Vietcombank Freezes Activist’s Account Due to Donations for Deceased Dong Tam Elderly Leader

Hanoi-based activist Nguyen Thuy Hanh

Defend the Defenders, January 17, 2020

 

Joint Stock Commercial Bank for Foreign Trade of Vietnam (Vietcombank), the largest commercial bank in communist-ruled Vietnam, has frozen a bank account of Hanoi-based activist Nguyen Thuy Hanh after she receives a large sum of donations for deceased elderly leader Le Dinh Kinh, who was killed by police in Hanoi on January 9.

On January 17, Mrs. Hanh went to the bank to withdraw the money gift for the family of the Dong Tam commune’s moral leader, the bank told her this account has been frozen. Asked for the reason, the bank refused the answer. It only gave her a copied document, showing VND525.45 million ($22,000) have been frozen.

Hanh, who is managing the 50K Fund for assisting prisoners of conscience and activists-at-risks, called on Vietnamese in the country and abroad to make donations for the family of Mr. Kinh after the deadly raid of Vietnam’s police on January 9 in which they killed him and destroyed his house. In addition, police arrested his two sons and two grandsons as well as his adopted daughter and charged them with “murder.”
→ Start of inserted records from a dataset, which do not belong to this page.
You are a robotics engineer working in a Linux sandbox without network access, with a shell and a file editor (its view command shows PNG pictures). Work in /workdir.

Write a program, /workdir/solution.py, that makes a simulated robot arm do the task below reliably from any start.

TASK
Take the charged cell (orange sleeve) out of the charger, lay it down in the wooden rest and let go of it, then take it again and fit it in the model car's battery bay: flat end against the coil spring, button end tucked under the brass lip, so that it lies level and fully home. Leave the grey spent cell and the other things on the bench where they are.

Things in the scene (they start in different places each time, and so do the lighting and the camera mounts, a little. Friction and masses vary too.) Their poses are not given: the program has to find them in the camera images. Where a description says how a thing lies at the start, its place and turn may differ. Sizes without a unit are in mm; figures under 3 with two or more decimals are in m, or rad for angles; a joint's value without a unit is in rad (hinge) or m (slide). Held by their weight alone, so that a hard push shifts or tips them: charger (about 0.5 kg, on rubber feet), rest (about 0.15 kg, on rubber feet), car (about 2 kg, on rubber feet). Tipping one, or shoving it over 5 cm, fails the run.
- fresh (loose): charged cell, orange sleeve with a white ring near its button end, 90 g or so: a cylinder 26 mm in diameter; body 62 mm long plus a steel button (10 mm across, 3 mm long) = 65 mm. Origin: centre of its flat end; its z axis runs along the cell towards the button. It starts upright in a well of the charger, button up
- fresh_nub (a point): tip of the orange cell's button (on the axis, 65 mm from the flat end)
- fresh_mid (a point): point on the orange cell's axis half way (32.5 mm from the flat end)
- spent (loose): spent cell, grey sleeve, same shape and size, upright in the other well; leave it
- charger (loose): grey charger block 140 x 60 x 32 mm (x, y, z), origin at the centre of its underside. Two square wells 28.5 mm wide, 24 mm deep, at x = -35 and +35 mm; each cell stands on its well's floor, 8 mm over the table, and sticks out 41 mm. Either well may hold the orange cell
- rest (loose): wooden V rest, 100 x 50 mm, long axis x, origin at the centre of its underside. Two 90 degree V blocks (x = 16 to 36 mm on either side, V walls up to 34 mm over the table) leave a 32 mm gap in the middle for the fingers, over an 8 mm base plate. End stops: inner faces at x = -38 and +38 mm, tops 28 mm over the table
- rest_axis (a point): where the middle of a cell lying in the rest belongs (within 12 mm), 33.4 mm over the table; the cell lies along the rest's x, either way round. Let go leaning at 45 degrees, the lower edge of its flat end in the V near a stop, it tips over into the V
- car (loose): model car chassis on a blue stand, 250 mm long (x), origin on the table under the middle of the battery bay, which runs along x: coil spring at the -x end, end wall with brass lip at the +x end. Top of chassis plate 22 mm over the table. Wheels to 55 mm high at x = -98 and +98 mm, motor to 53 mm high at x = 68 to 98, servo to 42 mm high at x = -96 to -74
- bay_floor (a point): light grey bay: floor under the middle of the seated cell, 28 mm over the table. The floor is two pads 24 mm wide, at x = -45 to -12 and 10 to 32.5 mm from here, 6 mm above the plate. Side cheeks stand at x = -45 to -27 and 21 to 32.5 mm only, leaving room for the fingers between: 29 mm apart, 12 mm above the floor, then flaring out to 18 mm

After the call, Hanh has received more than thousands of small donations from Vietnamese across the globe. She had been placed in de facto house arrest for more than a week and plainclothes agents were deployed near her private residence in Hanoi until Friday.

Meanwhile, prominent dissident and political writer Pham Doan Trang has alerted that Vietnam’s security forces have been pressuring those people who had sent money support to Dong Tam villagers to admit that they are members of a certain political party when they provided “financial support” to Dong Tam villagers.

The police’s sinister goal is to try with all their might to create the existence of a group of terrorists in Dong Tam, and use that as an excuse to “attack, destroy the terrorists,” with aim to cover up their crime of having mounted a large-scale, organised attack against Dong Tam residents on January 9, said Trang, who has been among activists who established the “Dong Tam taskforce” to compile, verify and announce publicly all information relating to the police brutal attack in the location.

After Mrs. Hanh announced Vietcombank’s act, hundreds of activists have called for a boycott of the bank’s services and urged people to withdraw their money from the bank. They urged the bank to reconsider its decision in Mrs. Hanh’s case otherwise it will face a widespread boycott.

This is the second case of freezing activists’ accounts of Vietcombank. In 2015, it made the same act against prominent political dissident Nguyen Thanh Giang. However, it reopened his account after receiving a threat of boycotts of activists in the capital city at that time.

In response to the call for the boycott against Vietcombank, Deputy Minister of Public Security Luong Tam Quang said the bank’s move was requested by the ministry in a bid to deal with terrorism. He said many contributors to Mr. Kinh’s family have admitted that their donations are for purchasing weapons against Vietnam’s police.

On its website, the ministry has requested people not to send donations for Mr. Kinh’s family. It also admitted that it ordered Vietcombank to freeze the bank account of Mrs. Hanh.